What you need to know
- As Dragon’s Dogma 2 launched on PC Thursday evening, a previously hidden suite of microtransactions became available for purchase.
- Things you can buy for the single player ARPG include fast travel points, Rift Crystals for hiring Pawns and buying special items, appearance change and revival consumables, a special camping kit that weighs less than normal ones, and a few others.
- In response to the microtransactions, Dragon’s Dogma 2 is being review bombed, with the game currently sitting at “Mostly Negative” on Steam.
I get that, but they’re really exploiting their customers with impulse control issues. This is all designed to fleece whales and I think it’s a pretty disgusting practice that’s becoming too normalized
I don’t disagree, but some of the articles / reactions I’ve seen are like “you have to pay for fast travel points!” which isn’t accurate.
I’m thinking back to deus ex: mankind divided, which had a strongly negative reaction due to the fact that you could buy praxis kits. But if you played through those games…there was absolutely no reason you needed to buy praxis kits. The game was definitely not one where you would find yourself grinding out praxis kits, and in fact buying them would’ve probably spoiled the experience.

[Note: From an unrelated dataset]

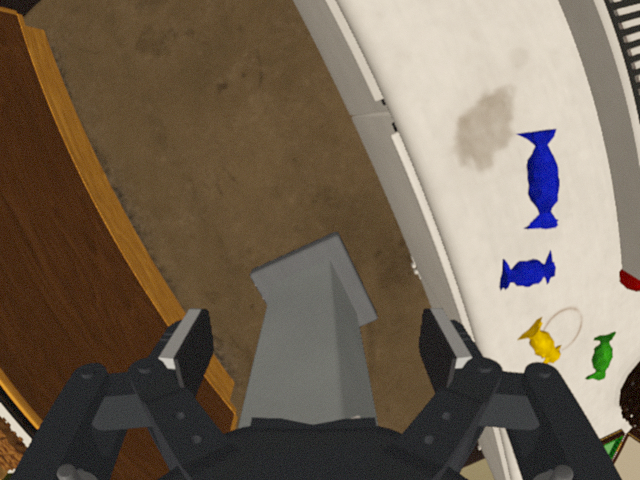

Then there’s about a million jrpgs like the Tales of series, or falcom’s trails series, where you can buy high potency healing item kits as DLC. Again these are absolutely not needed to finish those games. But they’ll make certain achievements a lot easier. And again this has been going on for a long time.
I don’t know, while I think this stuff crosses a line (and the fact that they deliberately hide it from reviewers shows they’re well aware), the line has been steadily moving for a long time. Personally I have never once in my life bought one of these dlcs (I actually hate when they make them free in complete editions! Don’t break game balance as a “bonus”!) but obviously people do cause they keep selling them. I have no idea how gamers reset this. But at the same time, review bombs are just…kind of lame. People will be looking at steam reviews 5 years from now and not even remember what the controversy was.
No review bombs are really good actually, they are the only reason why Square patched the steam version of nier automata years later, people reviewed bomb the steam release after they released a much better port on the windows store.
Right because when I’m browsing game reviews long after whatever kerfuffle is forgotten, it’s really helpful to have to guess whether it’s a legitimate problem that was long since fixed, a controversy that had to do with a dev’s actions completely external to the game, some Andrew Tate loving incels upset because WOKE, or if it’s actually a bad game. Review bombs are childish and people have a hair trigger for them. And I don’t think they’re terribly effective. I’m also pretty sure Nier Automata only got patched due to microsoft’s gamepass requirements.
Nope, it’s another version entirely. The steam version received no patch for 4 years until the review bomb started.